Oireachtas Joint and Select Committees

Thursday, 2 February 2017

Joint Oireachtas Committee on Finance, Public Expenditure and Reform, and Taoiseach

EU State Aid Rules - Investigation into Preferential Tax Rulings: Minister for Finance and Office of the Revenue Commissioners

9:30 am

Photo of Michael McGrathMichael McGrath (Cork South Central, Fianna Fail)
Link to this: Individually | In context | Oireachtas source

I welcome Mr. Cody and his colleagues from the Revenue. I appreciate the constraints he is working within but I want to focus initially on what is the nub of the case, as I read it and having read the Commission's overall decision. It goes back to the tax rulings, as it calls them, or the advance opinions, whereby the basis of deciding how much of the profits of Apple Sales International, ASI, and Apple Operations Europe, AOE, reside in the Irish branch and how much reside in head office. It set out in its decision the basis that was used so in the case of ASI, for example, the 1991 tax opinion was that the net profit allocated to ASI's Irish branch would be calculated as 12.5% of all branch operating costs, excluding material for resale. Similarly, in the case of AOE, the net profit attributable to the Irish branch would be calculated as 65% of that branch's operating expenses up to an annual amount and 20% of its operating expenses etc.

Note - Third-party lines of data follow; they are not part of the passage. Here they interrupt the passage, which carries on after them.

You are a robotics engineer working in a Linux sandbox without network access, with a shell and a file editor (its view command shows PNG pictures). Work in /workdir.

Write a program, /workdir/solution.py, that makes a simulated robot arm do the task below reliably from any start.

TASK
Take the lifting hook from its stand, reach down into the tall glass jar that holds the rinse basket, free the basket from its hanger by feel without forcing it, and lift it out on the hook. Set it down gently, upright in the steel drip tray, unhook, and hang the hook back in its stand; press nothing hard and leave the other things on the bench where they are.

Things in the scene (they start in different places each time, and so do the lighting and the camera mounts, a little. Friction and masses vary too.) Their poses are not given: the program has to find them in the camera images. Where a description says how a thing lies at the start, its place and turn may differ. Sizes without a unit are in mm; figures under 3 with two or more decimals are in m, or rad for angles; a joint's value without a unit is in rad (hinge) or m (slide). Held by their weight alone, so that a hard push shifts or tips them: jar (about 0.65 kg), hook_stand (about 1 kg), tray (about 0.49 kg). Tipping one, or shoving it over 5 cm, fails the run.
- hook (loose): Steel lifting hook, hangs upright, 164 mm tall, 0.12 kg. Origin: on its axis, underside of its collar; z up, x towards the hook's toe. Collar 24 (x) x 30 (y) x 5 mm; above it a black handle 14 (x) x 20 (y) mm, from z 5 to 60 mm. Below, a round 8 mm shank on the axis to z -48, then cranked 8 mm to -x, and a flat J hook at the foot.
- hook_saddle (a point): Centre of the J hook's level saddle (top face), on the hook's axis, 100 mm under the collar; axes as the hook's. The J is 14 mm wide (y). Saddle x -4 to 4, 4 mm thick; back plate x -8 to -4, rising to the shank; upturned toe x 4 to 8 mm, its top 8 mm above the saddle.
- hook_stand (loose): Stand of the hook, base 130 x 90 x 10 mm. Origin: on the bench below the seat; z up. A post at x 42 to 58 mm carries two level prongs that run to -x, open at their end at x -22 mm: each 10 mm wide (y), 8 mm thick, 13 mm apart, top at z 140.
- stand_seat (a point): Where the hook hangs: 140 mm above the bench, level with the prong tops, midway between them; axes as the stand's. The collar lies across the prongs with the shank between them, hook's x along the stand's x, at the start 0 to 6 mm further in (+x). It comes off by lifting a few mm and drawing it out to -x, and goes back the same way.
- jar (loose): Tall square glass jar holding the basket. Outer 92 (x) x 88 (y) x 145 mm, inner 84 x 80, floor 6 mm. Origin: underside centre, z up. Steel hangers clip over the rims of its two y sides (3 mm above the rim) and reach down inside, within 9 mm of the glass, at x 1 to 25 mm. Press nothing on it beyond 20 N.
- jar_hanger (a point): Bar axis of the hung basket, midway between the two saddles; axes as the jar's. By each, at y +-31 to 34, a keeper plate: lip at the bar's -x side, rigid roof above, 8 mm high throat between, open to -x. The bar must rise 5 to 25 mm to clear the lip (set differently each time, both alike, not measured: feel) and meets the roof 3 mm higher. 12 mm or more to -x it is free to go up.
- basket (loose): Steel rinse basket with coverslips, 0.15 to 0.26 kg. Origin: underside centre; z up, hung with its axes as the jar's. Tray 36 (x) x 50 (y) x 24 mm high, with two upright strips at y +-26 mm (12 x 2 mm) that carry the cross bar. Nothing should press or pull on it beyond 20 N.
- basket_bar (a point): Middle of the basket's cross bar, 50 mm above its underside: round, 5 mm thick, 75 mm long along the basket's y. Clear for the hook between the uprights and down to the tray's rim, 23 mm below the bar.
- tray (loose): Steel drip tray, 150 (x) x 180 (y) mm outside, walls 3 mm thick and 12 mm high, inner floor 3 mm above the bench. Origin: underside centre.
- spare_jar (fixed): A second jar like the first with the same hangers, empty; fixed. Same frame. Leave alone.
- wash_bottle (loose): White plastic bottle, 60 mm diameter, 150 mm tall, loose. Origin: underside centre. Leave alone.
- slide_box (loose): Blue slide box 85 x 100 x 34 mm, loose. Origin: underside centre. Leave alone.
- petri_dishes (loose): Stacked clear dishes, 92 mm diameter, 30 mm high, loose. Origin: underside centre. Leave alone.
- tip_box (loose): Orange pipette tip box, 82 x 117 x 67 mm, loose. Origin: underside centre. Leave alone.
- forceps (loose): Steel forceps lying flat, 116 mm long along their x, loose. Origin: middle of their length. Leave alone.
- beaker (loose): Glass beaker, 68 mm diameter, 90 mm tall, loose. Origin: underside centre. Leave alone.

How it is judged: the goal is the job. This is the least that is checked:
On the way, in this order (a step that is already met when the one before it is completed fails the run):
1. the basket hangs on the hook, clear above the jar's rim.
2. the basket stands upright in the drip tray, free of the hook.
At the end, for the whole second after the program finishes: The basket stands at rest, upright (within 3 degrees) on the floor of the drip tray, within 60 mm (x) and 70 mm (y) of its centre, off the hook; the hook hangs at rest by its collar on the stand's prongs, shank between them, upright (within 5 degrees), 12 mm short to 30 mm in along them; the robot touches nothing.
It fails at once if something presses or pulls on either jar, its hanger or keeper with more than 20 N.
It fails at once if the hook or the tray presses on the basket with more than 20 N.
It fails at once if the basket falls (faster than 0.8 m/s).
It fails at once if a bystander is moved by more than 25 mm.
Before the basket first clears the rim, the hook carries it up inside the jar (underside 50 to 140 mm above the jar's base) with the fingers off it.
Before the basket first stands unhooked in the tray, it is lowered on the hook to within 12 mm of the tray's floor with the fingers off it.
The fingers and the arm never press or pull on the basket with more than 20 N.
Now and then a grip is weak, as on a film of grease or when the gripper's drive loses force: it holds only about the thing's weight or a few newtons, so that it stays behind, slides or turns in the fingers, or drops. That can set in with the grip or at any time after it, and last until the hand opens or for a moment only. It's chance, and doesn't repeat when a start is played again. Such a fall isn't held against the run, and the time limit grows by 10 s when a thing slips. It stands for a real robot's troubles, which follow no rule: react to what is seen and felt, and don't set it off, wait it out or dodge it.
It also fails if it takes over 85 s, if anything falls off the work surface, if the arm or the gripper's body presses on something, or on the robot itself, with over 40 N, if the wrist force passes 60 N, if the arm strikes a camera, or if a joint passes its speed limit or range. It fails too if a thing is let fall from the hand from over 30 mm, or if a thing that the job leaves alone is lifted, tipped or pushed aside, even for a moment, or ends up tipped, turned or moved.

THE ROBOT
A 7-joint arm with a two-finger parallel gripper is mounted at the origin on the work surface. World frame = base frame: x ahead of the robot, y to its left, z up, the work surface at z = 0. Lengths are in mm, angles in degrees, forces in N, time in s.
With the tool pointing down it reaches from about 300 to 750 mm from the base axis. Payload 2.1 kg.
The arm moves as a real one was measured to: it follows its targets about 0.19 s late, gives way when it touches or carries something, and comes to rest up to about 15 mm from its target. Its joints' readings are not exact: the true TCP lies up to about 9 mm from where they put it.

Can Mr. Cody clarify for us, and I do not expect him to go into the detail, if the Revenue used a defined methodology in calculating the attribution of profits between the Irish branch and the head office of those two companies, which were incorporated in Ireland but were not tax resident in Ireland? That is the key issue. Was there a defined methodology which Revenue used and which, by the way, would have been used consistently in respect of tax opinions with other multinational companies? Will Mr. Cody try to address that point within the constraints he mentioned?